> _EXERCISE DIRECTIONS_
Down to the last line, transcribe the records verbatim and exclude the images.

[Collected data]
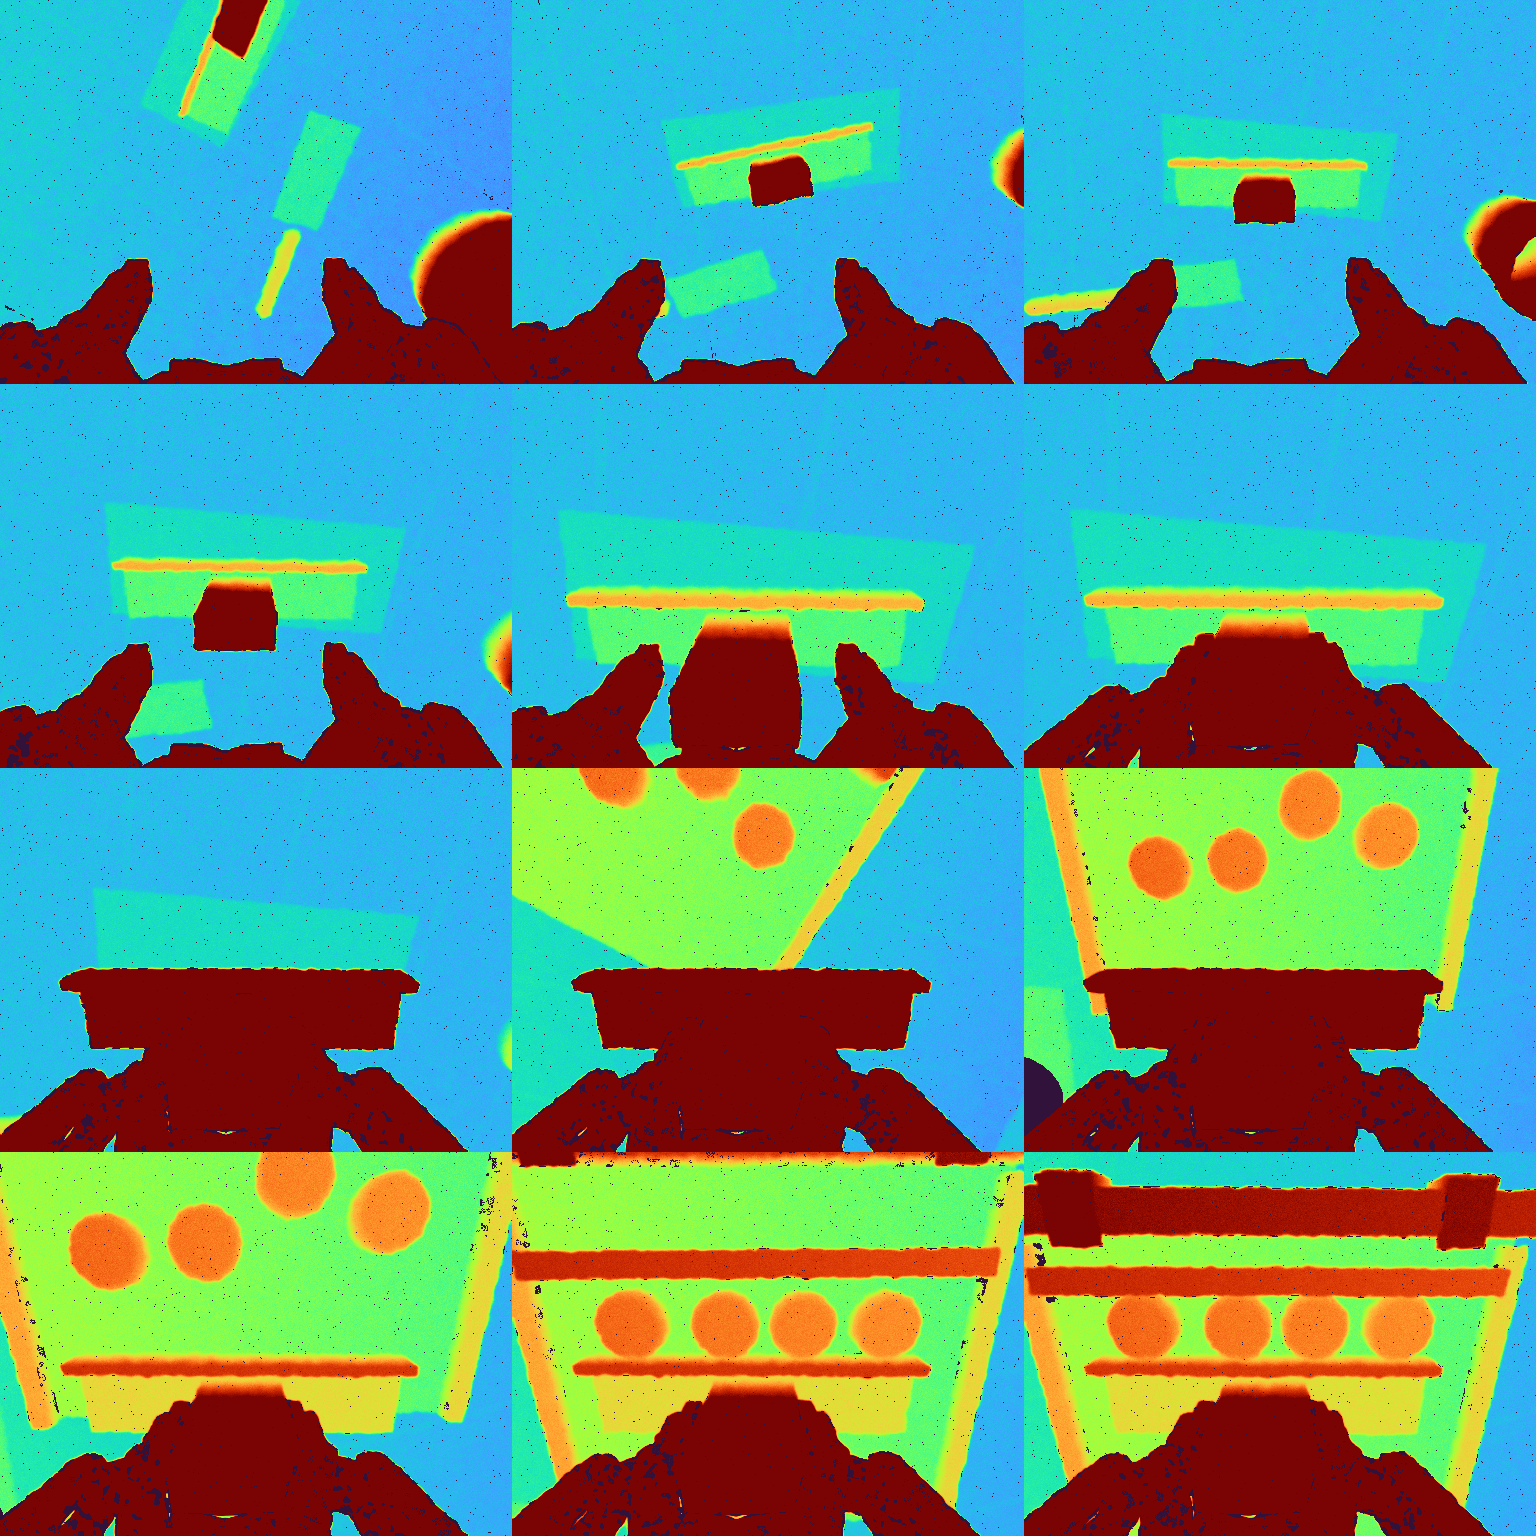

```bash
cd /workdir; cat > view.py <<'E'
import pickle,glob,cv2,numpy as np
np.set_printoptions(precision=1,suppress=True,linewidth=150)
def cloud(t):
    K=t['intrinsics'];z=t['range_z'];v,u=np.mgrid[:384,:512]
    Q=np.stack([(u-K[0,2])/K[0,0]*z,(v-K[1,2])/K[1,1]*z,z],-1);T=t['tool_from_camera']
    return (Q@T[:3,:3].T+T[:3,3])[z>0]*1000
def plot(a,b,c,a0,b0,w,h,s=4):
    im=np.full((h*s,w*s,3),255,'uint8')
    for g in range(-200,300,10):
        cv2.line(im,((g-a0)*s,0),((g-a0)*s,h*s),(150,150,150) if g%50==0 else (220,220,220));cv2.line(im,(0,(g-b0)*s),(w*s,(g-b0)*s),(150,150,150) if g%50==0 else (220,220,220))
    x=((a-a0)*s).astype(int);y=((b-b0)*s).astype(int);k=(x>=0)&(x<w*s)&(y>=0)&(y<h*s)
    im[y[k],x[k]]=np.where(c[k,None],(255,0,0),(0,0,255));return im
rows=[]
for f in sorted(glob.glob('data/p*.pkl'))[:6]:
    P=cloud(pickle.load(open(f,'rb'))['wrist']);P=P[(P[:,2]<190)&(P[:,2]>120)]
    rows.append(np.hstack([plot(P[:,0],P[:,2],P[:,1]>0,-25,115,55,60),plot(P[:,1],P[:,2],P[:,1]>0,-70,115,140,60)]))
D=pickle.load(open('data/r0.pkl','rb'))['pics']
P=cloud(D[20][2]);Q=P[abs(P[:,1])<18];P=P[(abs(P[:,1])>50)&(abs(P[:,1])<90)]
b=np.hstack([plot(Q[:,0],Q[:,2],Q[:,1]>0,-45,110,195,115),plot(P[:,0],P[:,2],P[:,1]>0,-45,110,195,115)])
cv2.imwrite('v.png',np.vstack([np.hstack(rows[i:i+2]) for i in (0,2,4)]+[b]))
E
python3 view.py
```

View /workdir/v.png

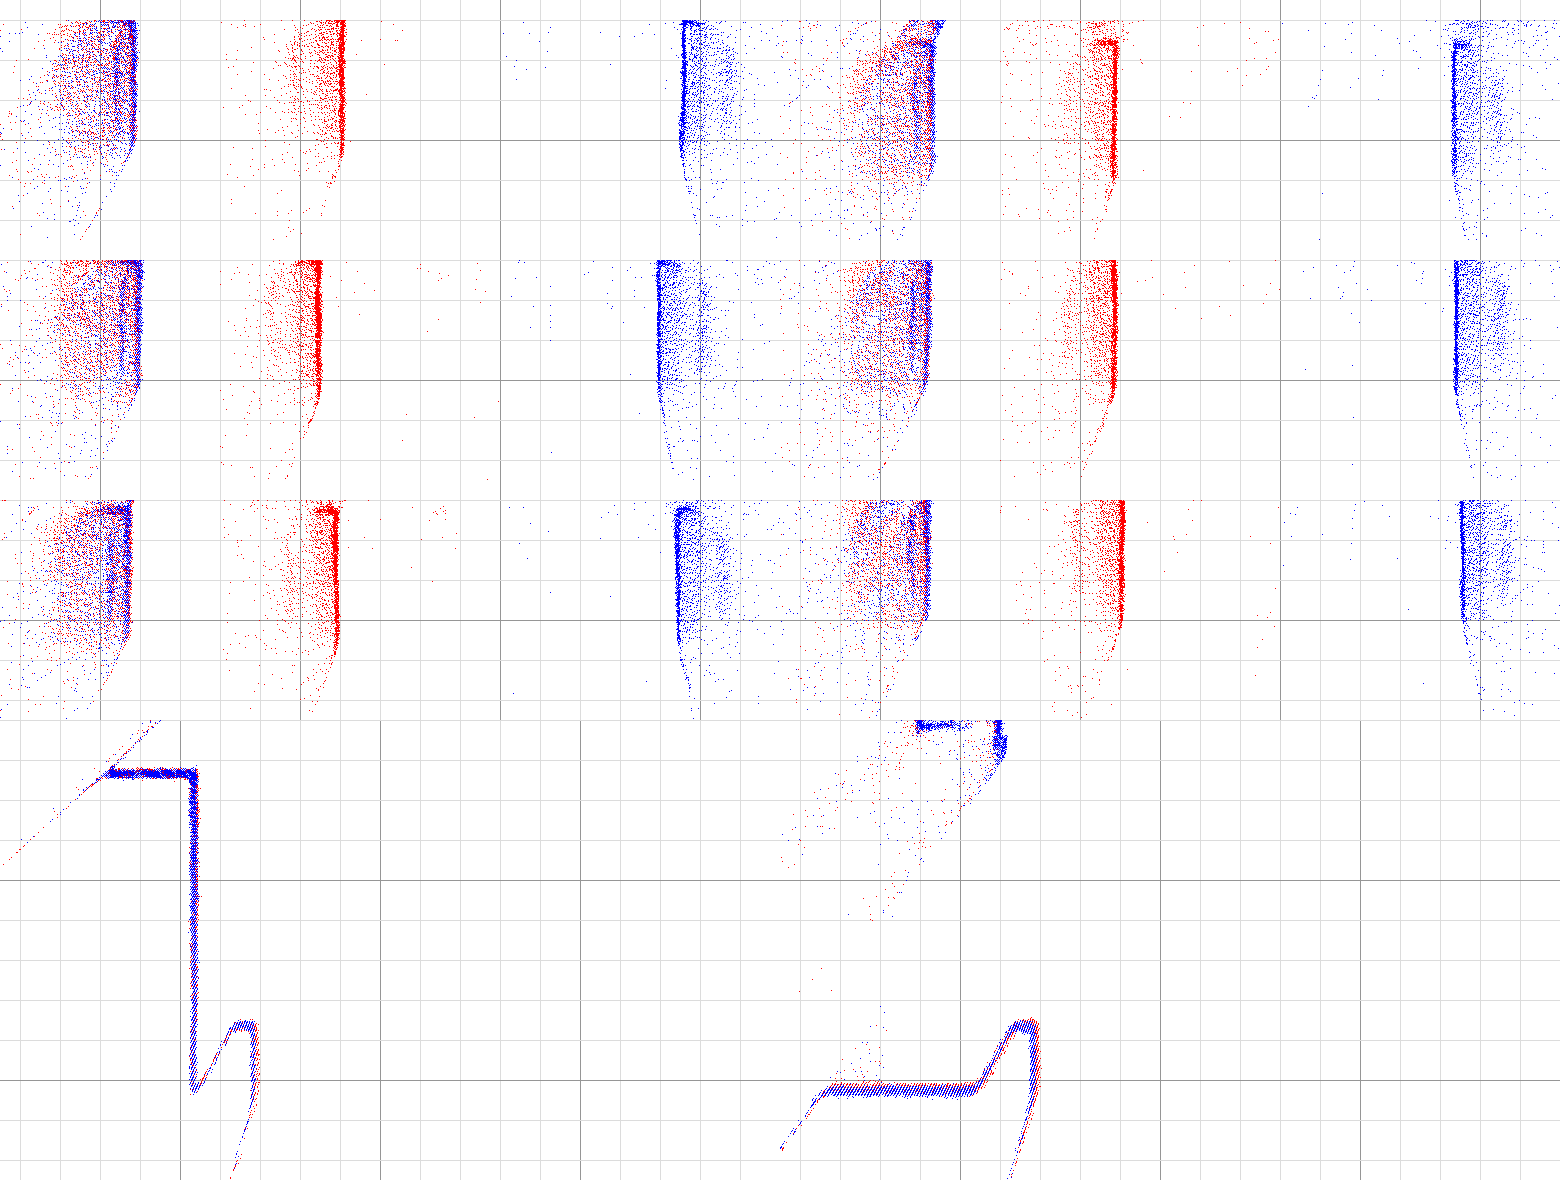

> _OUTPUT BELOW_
```bash
cd /workdir; cat > view.py <<'E'
import pickle,glob,cv2,numpy as np
np.set_printoptions(precision=1,suppress=True,linewidth=150)
def cloud(t):
    K=t['intrinsics'];z=t['range_z'];v,u=np.mgrid[:384,:512]
    Q=np.stack([(u-K[0,2])/K[0,0]*z,(v-K[1,2])/K[1,1]*z,z],-1);T=t['tool_from_camera']
    return (Q@T[:3,:3].T+T[:3,3])[z>0]*1000
def plot(a,b,c,a0,b0,w,h,s=4):
    im=np.full((h*s,w*s,3),255,'uint8')
    for g in range(-200,300,10):
        cv2.line(im,((g-a0)*s,0),((g-a0)*s,h*s),(150,150,150) if g%50==0 else (220,220,220));cv2.line(im,(0,(g-b0)*s),(w*s,(g-b0)*s),(150,150,150) if g%50==0 else (220,220,220))
    x=((a-a0)*s).astype(int);y=((b-b0)*s).astype(int);k=(x>=0)&(x<w*s)&(y>=0)&(y<h*s)
    im[y[k],x[k]]=np.where(c[k,None],(255,0,0),(0,0,255));return im
rows=[]
for f in sorted(glob.glob('data/p*.pkl'))[:6]:
    P=cloud(pickle.load(open(f,'rb'))['wrist']);P=P[(P[:,2]<190)&(P[:,2]>120)]
    rows.append(np.hstack([plot(P[:,0],P[:,2],P[:,1]>0,-25,115,55,60),plot(P[:,1],P[:,2],P[:,1]>0,-70,115,140,60)]))
D=pickle.load(open('data/r0.pkl','rb'))['pics']
P=cloud(D[20][2]);Q=P[abs(P[:,1])<18];P=P[(abs(P[:,1])>50)&(abs(P[:,1])<90)]
b=np.hstack([plot(Q[:,0],Q[:,2],Q[:,1]>0,-45,110,195,115),plot(P[:,0],P[:,2],P[:,1]>0,-45,110,195,115)])
cv2.imwrite('v.png',np.vstack([np.hstack(rows[i:i+2]) for i in (0,2,4)]+[b]))
E
python3 view.py
```

View /workdir/v.png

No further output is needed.